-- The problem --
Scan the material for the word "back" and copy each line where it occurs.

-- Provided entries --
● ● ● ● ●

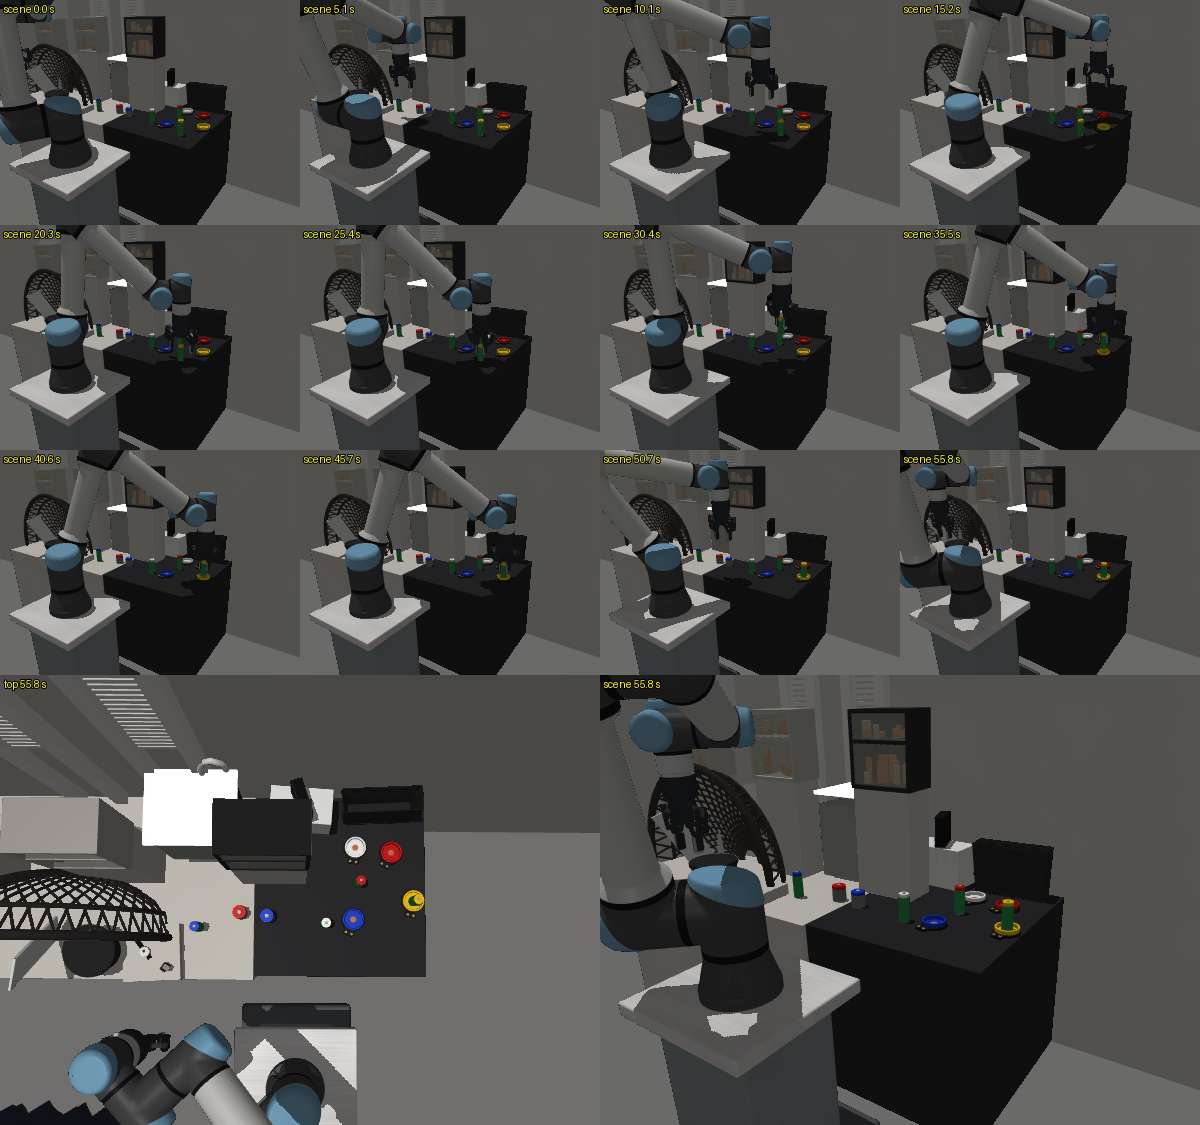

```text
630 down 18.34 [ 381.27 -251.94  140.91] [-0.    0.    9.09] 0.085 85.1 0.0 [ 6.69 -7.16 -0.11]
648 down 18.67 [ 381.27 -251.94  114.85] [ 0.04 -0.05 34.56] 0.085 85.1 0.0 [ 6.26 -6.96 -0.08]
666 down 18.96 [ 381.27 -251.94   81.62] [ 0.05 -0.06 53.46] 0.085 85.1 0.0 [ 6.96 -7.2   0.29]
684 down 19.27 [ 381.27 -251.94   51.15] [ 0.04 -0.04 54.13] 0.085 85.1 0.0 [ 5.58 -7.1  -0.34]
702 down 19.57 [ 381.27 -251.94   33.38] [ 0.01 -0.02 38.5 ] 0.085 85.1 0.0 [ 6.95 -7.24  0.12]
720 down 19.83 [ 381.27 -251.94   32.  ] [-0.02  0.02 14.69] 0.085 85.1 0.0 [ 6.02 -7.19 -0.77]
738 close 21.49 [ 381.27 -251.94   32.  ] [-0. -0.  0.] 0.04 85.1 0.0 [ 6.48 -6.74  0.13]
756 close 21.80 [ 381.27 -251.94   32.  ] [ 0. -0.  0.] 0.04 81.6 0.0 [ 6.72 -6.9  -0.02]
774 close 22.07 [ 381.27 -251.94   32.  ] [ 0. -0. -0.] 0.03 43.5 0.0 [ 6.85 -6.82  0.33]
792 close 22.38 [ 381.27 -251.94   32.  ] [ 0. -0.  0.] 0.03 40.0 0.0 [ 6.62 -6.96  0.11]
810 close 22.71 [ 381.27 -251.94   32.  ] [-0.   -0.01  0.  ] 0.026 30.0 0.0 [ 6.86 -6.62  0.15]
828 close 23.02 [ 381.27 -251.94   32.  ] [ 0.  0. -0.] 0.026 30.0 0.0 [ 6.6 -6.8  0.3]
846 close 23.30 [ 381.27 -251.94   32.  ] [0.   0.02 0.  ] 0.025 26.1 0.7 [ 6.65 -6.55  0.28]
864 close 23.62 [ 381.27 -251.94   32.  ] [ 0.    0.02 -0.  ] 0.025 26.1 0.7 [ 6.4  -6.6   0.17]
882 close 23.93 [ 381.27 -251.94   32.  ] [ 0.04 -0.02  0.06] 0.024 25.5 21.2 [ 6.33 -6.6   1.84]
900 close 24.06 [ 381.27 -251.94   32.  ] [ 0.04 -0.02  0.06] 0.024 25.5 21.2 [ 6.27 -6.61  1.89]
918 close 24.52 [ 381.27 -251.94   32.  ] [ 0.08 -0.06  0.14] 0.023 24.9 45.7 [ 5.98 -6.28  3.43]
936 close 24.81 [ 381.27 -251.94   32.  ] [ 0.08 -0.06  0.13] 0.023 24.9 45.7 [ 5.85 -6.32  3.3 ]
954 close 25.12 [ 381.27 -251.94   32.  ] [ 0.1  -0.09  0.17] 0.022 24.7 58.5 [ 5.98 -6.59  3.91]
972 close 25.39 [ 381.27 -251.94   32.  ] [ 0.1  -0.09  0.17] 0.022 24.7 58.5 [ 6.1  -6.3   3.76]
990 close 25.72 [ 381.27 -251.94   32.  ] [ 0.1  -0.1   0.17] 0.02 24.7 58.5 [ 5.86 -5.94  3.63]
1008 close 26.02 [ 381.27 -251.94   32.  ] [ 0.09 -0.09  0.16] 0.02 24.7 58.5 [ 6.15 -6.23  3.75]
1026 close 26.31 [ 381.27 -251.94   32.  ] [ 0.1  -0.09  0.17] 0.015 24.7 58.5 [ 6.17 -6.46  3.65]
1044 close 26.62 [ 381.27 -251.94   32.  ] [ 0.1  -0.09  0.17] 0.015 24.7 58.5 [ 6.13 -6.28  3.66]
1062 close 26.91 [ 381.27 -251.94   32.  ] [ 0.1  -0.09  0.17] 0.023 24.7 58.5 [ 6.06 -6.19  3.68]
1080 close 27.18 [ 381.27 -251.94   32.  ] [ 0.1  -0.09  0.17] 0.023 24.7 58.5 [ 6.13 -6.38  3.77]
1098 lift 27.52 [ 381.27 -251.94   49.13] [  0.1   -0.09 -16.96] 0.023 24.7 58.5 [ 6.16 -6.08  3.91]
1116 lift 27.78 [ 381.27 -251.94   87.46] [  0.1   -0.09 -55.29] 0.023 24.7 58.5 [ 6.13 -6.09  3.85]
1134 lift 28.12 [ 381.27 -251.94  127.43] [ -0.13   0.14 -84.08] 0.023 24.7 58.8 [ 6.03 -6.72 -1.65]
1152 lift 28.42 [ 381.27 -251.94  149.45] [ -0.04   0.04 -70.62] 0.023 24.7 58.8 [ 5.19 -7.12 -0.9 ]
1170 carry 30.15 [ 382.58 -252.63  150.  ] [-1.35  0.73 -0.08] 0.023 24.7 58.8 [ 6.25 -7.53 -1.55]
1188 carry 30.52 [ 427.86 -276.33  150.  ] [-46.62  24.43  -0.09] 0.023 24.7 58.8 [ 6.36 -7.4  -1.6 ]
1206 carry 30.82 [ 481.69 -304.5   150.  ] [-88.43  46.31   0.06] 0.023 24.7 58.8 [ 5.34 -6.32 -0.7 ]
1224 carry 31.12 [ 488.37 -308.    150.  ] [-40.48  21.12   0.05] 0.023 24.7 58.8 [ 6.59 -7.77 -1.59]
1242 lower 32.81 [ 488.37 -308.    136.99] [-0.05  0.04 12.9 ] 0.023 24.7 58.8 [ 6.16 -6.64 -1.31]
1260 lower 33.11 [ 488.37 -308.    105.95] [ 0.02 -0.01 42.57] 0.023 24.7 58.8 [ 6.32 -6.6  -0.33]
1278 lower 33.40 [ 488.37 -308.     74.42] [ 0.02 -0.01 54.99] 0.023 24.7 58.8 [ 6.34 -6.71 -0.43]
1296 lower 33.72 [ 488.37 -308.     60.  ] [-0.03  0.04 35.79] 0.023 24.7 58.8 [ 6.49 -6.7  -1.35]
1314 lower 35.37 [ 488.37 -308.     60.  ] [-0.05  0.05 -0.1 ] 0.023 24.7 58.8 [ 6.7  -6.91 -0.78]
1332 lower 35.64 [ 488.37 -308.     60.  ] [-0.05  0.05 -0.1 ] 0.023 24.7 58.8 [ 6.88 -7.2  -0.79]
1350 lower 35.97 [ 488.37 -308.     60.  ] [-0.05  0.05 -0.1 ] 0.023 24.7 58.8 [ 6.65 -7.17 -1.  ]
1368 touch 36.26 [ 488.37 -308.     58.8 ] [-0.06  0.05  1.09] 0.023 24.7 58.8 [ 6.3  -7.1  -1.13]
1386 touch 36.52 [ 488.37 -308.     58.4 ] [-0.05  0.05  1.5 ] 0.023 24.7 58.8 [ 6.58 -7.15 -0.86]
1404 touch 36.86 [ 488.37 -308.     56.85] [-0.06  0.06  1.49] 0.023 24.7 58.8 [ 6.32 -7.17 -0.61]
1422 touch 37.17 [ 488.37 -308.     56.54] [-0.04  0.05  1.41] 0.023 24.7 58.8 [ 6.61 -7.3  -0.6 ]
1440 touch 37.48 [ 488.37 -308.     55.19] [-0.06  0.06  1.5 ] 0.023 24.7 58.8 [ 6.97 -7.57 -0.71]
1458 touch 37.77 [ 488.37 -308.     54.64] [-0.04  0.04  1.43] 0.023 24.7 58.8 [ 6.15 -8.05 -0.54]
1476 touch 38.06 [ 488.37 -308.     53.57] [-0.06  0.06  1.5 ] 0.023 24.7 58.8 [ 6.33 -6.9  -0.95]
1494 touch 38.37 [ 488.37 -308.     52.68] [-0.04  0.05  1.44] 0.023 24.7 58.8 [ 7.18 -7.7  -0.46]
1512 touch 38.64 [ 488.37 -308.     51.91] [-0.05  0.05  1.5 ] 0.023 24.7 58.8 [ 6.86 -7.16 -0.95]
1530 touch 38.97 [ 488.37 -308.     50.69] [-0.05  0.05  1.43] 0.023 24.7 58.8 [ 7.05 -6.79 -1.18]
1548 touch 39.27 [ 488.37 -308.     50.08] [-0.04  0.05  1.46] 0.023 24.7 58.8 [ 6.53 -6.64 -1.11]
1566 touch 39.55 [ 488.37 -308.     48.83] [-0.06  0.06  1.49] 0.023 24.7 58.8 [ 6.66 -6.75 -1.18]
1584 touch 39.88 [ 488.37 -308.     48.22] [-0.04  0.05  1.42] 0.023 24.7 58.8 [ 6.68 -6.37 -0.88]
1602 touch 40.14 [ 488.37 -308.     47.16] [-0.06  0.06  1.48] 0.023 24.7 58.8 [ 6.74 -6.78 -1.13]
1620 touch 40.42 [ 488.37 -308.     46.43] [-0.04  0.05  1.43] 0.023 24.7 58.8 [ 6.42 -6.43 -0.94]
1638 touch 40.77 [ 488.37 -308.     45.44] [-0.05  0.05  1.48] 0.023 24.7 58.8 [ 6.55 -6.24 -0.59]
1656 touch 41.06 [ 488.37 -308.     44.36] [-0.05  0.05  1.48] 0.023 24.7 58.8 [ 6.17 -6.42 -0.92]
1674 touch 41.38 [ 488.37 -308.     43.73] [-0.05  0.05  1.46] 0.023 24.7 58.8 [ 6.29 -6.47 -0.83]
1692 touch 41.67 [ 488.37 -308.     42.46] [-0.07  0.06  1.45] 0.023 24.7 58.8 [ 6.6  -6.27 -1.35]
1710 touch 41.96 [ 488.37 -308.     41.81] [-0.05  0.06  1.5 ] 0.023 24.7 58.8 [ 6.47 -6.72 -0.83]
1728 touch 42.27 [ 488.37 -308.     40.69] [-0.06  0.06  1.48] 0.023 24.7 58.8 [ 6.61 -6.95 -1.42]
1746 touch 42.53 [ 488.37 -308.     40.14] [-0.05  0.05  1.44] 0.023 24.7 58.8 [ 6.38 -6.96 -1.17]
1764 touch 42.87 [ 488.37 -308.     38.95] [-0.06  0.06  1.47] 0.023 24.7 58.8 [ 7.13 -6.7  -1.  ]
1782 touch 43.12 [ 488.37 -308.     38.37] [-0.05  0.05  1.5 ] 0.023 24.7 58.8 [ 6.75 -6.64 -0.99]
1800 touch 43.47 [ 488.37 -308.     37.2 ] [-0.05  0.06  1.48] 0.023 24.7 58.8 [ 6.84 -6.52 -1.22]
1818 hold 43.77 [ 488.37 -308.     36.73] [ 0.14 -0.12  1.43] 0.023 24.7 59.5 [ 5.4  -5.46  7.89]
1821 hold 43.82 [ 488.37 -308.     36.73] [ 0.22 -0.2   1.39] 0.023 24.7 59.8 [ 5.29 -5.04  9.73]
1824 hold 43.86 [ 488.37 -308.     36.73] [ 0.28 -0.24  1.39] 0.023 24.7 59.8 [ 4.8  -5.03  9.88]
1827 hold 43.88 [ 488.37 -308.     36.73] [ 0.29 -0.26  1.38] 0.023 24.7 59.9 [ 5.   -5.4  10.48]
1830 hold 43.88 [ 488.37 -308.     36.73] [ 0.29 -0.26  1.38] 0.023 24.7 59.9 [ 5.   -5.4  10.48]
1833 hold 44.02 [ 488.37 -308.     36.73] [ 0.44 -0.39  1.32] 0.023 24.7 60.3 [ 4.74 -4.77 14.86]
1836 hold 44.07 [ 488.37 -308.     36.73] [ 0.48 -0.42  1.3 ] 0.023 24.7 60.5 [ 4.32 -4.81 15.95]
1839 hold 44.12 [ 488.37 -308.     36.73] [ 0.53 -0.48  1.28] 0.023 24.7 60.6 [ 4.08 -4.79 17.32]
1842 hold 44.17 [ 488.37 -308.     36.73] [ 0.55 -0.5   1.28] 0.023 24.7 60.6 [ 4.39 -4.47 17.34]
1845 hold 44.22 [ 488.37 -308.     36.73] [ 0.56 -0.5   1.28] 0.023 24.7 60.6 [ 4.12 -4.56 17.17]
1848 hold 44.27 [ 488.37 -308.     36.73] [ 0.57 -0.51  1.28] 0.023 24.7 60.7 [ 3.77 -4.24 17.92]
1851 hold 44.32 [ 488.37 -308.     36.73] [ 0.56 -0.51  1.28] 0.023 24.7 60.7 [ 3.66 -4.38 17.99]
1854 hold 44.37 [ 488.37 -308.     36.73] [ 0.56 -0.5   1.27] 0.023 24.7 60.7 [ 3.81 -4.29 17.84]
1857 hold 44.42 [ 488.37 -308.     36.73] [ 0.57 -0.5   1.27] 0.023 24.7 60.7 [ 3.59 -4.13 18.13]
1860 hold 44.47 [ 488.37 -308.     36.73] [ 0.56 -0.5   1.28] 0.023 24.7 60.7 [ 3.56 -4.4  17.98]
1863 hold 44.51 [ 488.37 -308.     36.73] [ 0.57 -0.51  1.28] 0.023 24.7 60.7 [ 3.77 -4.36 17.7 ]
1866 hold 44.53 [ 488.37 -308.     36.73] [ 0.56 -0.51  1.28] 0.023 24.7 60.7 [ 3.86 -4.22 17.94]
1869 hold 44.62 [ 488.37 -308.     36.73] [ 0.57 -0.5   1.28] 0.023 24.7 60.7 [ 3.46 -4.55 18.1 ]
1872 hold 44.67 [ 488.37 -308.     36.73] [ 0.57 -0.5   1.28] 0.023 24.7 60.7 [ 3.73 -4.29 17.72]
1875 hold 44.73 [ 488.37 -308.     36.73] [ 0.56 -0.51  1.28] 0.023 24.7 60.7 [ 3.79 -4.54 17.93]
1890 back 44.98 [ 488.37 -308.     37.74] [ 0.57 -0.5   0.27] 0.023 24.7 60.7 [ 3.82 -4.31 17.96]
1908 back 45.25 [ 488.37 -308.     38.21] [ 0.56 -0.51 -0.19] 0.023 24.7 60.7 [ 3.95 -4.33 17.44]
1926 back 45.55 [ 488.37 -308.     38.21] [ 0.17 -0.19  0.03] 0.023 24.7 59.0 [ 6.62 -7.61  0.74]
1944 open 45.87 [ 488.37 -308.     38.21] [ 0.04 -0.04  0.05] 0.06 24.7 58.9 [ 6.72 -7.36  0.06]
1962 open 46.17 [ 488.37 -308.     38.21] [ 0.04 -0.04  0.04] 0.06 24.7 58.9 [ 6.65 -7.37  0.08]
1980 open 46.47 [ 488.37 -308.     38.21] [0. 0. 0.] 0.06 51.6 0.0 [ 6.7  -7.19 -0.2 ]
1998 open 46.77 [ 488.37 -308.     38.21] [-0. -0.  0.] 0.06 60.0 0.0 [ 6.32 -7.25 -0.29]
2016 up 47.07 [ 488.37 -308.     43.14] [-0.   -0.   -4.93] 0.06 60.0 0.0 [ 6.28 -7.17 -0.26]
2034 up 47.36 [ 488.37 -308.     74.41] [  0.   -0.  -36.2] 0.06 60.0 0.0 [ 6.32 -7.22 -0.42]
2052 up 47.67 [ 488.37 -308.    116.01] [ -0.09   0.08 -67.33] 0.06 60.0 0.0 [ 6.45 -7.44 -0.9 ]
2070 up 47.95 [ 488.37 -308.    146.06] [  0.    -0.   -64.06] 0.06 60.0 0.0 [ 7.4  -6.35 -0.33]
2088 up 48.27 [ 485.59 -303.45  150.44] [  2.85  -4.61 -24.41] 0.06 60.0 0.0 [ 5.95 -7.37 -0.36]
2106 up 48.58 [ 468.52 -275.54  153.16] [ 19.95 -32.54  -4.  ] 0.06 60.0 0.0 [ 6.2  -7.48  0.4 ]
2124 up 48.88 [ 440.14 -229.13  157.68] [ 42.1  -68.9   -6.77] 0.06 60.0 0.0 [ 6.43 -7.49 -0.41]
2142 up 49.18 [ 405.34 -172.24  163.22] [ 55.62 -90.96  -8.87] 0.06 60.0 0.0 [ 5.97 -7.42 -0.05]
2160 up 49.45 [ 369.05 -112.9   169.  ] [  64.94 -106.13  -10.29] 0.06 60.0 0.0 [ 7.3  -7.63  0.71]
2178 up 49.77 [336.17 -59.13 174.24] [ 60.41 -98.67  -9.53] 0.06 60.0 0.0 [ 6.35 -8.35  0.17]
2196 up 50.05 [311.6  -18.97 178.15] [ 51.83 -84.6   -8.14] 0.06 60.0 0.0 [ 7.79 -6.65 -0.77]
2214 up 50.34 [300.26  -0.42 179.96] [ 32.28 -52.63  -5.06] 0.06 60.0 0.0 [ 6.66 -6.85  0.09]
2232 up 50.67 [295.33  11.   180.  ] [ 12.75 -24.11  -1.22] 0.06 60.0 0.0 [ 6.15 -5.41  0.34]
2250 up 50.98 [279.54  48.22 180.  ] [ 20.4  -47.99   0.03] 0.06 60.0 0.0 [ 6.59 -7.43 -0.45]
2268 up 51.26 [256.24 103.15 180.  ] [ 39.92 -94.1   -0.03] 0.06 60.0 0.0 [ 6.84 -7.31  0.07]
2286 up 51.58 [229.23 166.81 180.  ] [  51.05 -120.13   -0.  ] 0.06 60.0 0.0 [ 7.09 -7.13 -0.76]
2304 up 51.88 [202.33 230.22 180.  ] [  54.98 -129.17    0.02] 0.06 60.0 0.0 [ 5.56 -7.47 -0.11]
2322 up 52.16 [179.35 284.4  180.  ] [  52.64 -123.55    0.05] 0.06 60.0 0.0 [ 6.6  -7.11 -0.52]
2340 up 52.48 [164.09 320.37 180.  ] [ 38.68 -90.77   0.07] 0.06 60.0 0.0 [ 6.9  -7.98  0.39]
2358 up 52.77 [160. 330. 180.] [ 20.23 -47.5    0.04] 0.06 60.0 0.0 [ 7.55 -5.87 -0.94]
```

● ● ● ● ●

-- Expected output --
1890 back 44.98 [ 488.37 -308.     37.74] [ 0.57 -0.5   0.27] 0.023 24.7 60.7 [ 3.82 -4.31 17.96]
1908 back 45.25 [ 488.37 -308.     38.21] [ 0.56 -0.51 -0.19] 0.023 24.7 60.7 [ 3.95 -4.33 17.44]
1926 back 45.55 [ 488.37 -308.     38.21] [ 0.17 -0.19  0.03] 0.023 24.7 59.0 [ 6.62 -7.61  0.74]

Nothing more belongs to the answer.